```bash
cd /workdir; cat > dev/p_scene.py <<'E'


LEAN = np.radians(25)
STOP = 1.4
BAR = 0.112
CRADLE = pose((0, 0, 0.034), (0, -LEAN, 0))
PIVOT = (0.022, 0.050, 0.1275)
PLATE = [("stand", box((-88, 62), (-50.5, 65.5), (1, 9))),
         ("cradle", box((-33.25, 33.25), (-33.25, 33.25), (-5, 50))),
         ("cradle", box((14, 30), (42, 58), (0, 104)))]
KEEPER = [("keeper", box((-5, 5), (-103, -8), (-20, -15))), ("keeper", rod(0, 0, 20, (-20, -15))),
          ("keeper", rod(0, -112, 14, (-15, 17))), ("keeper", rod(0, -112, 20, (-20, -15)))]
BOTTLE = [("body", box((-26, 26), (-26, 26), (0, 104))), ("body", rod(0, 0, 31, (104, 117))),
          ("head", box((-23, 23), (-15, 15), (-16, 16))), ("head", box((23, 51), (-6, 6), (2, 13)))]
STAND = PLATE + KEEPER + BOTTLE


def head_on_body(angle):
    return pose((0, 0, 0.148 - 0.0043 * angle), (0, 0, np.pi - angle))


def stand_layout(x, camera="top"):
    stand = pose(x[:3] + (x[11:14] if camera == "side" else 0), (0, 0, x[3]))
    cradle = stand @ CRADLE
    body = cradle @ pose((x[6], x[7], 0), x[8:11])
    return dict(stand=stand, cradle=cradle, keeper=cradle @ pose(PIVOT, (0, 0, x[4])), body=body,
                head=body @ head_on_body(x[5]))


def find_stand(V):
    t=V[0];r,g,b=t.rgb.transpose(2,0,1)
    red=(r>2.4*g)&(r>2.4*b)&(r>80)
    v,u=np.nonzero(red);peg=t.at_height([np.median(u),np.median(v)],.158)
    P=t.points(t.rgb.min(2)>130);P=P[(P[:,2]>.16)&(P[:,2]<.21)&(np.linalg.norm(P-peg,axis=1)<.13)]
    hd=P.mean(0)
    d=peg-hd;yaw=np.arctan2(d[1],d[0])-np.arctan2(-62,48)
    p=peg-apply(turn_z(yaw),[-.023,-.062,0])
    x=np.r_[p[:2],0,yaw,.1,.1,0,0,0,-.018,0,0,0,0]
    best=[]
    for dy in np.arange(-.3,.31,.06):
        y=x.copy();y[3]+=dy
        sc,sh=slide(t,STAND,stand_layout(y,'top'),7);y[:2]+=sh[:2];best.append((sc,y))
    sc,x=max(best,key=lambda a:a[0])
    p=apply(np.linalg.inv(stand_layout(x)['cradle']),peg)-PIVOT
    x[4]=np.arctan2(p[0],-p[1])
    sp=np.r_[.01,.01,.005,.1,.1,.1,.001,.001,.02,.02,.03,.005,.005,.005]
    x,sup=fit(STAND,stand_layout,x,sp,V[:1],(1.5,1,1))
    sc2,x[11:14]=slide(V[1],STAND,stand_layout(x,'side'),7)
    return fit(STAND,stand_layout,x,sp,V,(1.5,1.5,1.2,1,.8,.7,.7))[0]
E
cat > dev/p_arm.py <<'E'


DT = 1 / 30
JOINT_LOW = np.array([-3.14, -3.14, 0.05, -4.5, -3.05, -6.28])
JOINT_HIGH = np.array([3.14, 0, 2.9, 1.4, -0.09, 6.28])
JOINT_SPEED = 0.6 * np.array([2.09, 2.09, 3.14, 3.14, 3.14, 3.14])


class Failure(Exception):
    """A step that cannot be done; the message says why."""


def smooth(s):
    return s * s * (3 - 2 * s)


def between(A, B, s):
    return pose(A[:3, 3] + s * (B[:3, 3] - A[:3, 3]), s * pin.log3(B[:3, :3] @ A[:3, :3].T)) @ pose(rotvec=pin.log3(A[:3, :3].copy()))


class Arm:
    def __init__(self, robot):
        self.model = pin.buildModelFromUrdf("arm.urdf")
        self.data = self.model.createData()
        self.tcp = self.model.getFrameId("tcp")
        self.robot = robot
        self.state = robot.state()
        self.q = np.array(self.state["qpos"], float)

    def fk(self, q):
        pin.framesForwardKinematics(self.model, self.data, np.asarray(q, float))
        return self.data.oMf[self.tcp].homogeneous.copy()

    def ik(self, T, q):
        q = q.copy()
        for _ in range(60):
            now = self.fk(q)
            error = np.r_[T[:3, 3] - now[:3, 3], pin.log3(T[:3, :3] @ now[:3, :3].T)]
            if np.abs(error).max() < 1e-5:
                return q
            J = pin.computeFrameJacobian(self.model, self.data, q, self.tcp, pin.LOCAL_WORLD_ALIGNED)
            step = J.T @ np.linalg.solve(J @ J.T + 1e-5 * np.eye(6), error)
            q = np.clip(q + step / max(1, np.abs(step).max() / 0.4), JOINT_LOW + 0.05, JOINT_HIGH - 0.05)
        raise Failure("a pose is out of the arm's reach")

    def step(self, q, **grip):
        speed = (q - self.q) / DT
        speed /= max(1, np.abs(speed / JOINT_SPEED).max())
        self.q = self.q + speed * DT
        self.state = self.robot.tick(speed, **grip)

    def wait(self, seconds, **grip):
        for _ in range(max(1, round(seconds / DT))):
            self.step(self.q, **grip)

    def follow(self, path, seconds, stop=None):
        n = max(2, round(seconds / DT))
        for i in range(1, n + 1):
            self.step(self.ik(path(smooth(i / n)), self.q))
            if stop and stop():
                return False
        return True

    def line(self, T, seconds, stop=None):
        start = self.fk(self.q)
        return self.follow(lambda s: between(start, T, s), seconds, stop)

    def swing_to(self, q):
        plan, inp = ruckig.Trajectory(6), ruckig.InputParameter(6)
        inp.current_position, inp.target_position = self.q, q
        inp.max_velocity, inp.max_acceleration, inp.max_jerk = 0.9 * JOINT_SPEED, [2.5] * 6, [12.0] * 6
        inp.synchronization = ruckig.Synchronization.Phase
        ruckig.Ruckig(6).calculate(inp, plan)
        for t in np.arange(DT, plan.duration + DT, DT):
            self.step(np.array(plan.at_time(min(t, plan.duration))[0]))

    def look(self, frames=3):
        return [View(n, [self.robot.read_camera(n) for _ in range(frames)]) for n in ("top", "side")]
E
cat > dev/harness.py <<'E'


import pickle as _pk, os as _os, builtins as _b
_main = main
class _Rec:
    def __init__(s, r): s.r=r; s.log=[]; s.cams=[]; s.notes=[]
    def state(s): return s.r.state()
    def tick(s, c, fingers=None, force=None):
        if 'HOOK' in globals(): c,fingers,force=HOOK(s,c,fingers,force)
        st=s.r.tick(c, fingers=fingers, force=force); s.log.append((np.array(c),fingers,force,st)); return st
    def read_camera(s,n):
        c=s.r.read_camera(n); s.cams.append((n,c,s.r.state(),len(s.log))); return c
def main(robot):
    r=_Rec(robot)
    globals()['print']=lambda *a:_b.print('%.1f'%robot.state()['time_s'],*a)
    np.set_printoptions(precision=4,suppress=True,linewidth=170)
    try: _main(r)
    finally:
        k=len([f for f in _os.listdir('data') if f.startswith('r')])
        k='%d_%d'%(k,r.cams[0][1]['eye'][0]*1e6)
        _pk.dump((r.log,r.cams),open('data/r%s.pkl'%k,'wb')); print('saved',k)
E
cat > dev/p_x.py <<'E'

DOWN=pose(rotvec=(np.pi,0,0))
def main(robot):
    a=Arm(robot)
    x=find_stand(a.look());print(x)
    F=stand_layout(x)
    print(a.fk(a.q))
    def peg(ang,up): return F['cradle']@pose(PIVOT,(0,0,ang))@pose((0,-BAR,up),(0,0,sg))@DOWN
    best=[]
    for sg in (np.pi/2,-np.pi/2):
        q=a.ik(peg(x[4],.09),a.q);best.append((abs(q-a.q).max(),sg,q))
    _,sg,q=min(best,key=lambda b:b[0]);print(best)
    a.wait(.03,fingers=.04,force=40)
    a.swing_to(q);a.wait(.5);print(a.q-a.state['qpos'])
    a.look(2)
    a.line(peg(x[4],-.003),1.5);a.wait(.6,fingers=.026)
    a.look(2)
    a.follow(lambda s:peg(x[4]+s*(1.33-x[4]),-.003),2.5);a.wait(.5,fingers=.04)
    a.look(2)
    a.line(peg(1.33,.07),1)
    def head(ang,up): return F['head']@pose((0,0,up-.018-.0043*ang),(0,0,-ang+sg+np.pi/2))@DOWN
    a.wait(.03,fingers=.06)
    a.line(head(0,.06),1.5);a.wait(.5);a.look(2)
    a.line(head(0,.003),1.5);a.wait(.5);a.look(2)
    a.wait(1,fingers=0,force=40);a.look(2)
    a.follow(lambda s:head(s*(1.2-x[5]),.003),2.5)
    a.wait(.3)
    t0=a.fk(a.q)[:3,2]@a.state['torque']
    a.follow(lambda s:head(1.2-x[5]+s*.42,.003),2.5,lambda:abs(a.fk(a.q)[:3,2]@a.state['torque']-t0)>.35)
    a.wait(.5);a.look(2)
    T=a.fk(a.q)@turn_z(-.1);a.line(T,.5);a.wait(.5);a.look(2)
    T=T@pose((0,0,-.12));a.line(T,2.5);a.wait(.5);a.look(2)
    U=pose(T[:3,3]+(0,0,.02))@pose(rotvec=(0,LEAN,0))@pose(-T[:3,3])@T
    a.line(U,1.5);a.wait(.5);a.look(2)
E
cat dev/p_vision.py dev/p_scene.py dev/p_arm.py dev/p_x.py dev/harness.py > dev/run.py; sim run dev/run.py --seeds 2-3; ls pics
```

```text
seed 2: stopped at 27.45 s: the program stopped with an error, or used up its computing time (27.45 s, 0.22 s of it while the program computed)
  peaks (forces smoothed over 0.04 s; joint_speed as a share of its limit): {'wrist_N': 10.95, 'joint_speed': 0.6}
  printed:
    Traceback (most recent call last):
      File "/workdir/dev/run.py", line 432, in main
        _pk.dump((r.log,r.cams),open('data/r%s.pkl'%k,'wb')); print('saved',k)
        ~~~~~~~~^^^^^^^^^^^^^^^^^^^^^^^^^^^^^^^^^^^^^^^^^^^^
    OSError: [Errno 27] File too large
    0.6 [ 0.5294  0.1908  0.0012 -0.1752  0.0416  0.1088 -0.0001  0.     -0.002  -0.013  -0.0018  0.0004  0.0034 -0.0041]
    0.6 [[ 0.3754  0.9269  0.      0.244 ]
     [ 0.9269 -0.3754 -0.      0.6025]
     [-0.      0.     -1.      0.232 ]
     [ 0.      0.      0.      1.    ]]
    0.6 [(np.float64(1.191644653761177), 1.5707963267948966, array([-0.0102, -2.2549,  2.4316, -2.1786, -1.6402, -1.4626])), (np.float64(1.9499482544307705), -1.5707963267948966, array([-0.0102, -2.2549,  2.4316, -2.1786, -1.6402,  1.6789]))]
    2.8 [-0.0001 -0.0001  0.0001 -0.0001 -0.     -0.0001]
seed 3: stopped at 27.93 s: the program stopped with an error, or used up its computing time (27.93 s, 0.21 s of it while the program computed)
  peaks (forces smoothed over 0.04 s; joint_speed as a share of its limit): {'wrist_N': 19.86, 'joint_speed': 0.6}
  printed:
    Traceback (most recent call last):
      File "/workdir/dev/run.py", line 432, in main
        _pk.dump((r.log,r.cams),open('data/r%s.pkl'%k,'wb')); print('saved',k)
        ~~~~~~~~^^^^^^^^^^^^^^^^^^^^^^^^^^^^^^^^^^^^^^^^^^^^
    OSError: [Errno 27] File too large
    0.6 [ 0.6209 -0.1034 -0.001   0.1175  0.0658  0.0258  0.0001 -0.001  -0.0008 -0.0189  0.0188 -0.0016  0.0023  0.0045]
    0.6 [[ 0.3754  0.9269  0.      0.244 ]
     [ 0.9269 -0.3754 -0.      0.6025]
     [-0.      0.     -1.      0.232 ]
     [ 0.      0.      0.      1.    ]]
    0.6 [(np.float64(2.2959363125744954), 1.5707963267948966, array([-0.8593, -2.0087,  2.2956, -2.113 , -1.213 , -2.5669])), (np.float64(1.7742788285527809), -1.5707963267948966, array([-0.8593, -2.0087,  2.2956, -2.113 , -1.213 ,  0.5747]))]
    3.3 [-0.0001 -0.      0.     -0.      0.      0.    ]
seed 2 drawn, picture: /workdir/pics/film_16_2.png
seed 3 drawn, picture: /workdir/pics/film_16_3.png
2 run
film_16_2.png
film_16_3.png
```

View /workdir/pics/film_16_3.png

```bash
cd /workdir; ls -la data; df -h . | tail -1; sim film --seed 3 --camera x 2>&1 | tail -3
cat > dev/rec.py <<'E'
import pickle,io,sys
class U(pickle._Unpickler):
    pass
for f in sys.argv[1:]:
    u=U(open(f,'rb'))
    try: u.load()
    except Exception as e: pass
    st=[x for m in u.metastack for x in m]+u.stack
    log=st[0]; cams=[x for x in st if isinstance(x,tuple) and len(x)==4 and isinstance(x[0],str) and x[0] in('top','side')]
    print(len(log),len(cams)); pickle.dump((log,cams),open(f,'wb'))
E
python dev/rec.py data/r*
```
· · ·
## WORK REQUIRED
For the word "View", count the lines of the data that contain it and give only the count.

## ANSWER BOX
2